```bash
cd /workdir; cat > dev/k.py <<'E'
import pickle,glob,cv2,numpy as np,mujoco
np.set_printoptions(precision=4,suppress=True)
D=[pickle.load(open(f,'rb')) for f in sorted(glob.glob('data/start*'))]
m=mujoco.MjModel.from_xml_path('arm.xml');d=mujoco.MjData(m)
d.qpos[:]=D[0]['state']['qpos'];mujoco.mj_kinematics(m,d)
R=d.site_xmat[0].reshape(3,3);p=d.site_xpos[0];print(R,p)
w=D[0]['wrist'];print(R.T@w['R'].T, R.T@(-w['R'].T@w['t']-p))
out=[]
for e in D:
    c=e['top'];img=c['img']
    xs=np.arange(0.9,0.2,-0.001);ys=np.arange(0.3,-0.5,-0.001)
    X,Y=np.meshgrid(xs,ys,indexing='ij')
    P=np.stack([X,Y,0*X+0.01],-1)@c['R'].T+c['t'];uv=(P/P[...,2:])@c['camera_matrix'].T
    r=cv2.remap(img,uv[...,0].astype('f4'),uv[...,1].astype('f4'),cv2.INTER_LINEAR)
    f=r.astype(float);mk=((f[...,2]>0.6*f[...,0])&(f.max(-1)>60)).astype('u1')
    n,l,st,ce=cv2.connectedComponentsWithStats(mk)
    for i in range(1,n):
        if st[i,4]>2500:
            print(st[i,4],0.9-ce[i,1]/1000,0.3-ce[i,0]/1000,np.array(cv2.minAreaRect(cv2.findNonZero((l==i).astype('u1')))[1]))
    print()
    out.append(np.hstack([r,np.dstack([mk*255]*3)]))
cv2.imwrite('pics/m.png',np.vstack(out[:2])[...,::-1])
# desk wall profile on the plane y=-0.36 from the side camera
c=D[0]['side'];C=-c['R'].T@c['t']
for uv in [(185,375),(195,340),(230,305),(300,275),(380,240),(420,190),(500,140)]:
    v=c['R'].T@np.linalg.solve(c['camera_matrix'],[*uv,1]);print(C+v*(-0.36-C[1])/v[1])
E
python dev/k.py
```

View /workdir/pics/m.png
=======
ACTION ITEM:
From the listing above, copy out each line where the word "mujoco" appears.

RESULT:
import pickle,glob,cv2,numpy as np,mujoco
m=mujoco.MjModel.from_xml_path('arm.xml');d=mujoco.MjData(m)
d.qpos[:]=D[0]['state']['qpos'];mujoco.mj_kinematics(m,d)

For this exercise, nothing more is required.